La websérie devient un phénomène de plus en plus important auprès du public. A titre d’exemple, le festival de Luchon dédié aux fictions francophones, consacre deux prix à ce genre. Avec l’avènement de YouTube et des réseaux sociaux facilitant le partage, la série diffusée uniquement en ligne prend son envol pour devenir un genre à part entière. NPA Conseil revient sur le phénomène des webséries et la façon dont elles se sont émancipées.

En premier lieu réalisées par des amateurs avec des moyens limités mais en totale liberté artistique, la websérie s’est progressivement professionnalisée pour devenir un genre à part entière. Le monde de la télévision s’en est emparé, apportant notamment une plus-value aux séries diffusées en linéaire. Avec des moyens beaucoup plus développés, la websérie développée par la télévision ne garde ce nom qu’en raison de sa diffusion uniquement en ligne. Aux Etats-Unis, Fear the Walking Dead par exemple, spin-off de la série The Walking Dead, a utilisé ce format pour faire patienter les téléspectateurs entre chaque intersaison depuis 2011. Diffusée en amont de la diffusion de la nouvelle saison, la websérie permet de satisfaire l’attente des téléspectateurs  en présentant des personnages inconnus évoluant dans le monde de la série originale. De plus, les webisodes étant disponibles uniquement sur le site Internet d’AMC, cela permet d’augmenter significativement le trafic du site sur cette période. Au mois de janvier 2018, c’est ABC qui a dévoilé sur son site Internet uniquement, 6 épisodes d’une websérie tirée de l’univers de Grey’s anatomy où le spectateur suit les aventures de 6 internes du Grey Sloane Memorial que l’on

a déjà vus dans la saison 14. De plus, pour attirer davantage les fans de la série, des personnages incarnants de la série originelle sont également présents au casting comme Miranda, Alex ou Owen. La même logique a été employée avec la série Fais pas ci fais pas ça par France 2 en proposant des webisodes en ligne en attente de la diffusion de la nouvelle saison en 2013, avec les jeunes acteurs de la série.

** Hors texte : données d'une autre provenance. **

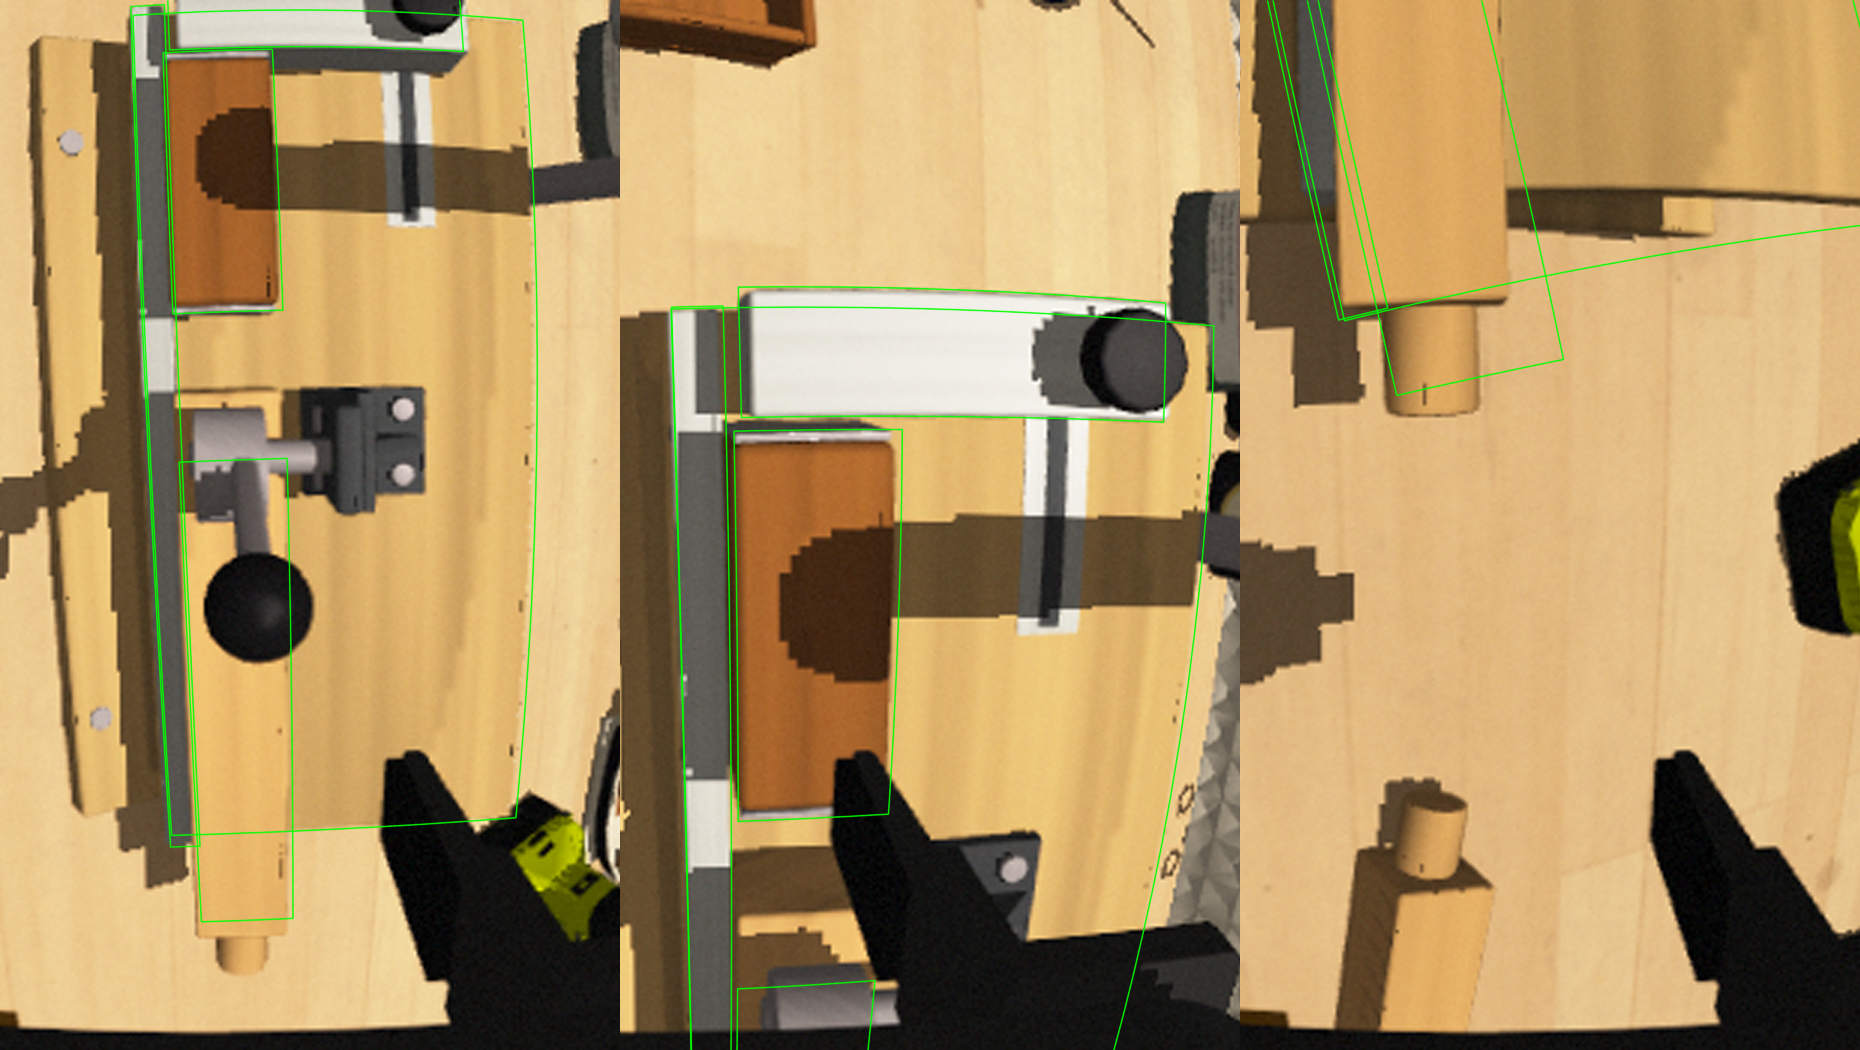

En France, les webséries développées par certaines chaînes de télévision n’ont pas forcément le rôle d’apporter un complément à la diffusion linéaire, mais de proposer une offre nouvelle ouvrant une fenêtre de visibilité à de nouveaux talents. Moins dépendantes de la pression de l’audimat, les webséries peuvent ainsi être beaucoup plus audacieuses. Malgré les différents sujets pouvant être abordés, les codes éditoriaux employés sont généralement les mêmes : des personnages jeunes (adolescents, jeunes adultes ou trentenaire) confrontés à des problèmes et questionnements propres à leur génération, souvent traités de façon humoristique. Cependant, les genres se diversifient de plus en plus allant du gore jusqu’au road trip.

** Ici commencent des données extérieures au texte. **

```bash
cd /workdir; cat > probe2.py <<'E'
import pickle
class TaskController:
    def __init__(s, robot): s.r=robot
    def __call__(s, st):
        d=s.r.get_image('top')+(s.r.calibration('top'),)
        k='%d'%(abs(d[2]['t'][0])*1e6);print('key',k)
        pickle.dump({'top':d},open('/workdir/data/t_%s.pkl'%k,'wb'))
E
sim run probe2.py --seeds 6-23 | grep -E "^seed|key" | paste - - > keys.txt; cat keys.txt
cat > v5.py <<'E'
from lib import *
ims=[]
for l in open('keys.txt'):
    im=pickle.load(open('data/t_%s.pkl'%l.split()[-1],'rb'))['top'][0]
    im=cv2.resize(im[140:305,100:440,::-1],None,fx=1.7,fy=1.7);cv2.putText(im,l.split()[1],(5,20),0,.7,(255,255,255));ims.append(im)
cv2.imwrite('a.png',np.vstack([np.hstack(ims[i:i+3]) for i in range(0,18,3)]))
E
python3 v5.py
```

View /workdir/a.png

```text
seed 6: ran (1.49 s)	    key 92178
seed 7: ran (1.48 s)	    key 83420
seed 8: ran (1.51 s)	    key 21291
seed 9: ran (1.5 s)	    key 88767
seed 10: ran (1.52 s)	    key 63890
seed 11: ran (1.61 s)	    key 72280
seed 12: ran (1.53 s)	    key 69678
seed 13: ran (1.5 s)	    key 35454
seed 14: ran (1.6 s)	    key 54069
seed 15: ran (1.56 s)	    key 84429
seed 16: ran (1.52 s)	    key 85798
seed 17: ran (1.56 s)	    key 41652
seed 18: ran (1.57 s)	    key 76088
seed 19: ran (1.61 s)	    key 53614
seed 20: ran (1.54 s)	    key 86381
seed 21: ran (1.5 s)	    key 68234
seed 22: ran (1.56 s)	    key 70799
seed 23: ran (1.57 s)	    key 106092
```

Arte propose ainsi sur son site Internet une sélection de webséries exclusives, destinées uniquement à une consultation en ligne. Certaines d’entre elles, comme Loulou¸ ont d’ailleurs connu un relatif succès auprès de la presse. Même constat pour France Télévisions et sa plateforme web Studio 4 consacrée aux nouveaux talents des webséries. En complément de son offre, le groupe public vient de lancer sa plateforme vidéo Slash dédiée aux millennials avec en fer de lance l’adaptation de la série norvégienne Skam[1]. En plus, des vidéos de divertissement sont proposées telles que des tests, de courts webdocumentaires, ou des animes. La tendance s’est également développée dans les autres pays francophones, spécifiquement auprès des groupes audiovisuels publics comme la Suisse où la chaîne RTS propose des productions originales depuis 2013, la Belgique avec la RTBF ou encore Radio-Canada sur sa plateforme Ici.tou.tv.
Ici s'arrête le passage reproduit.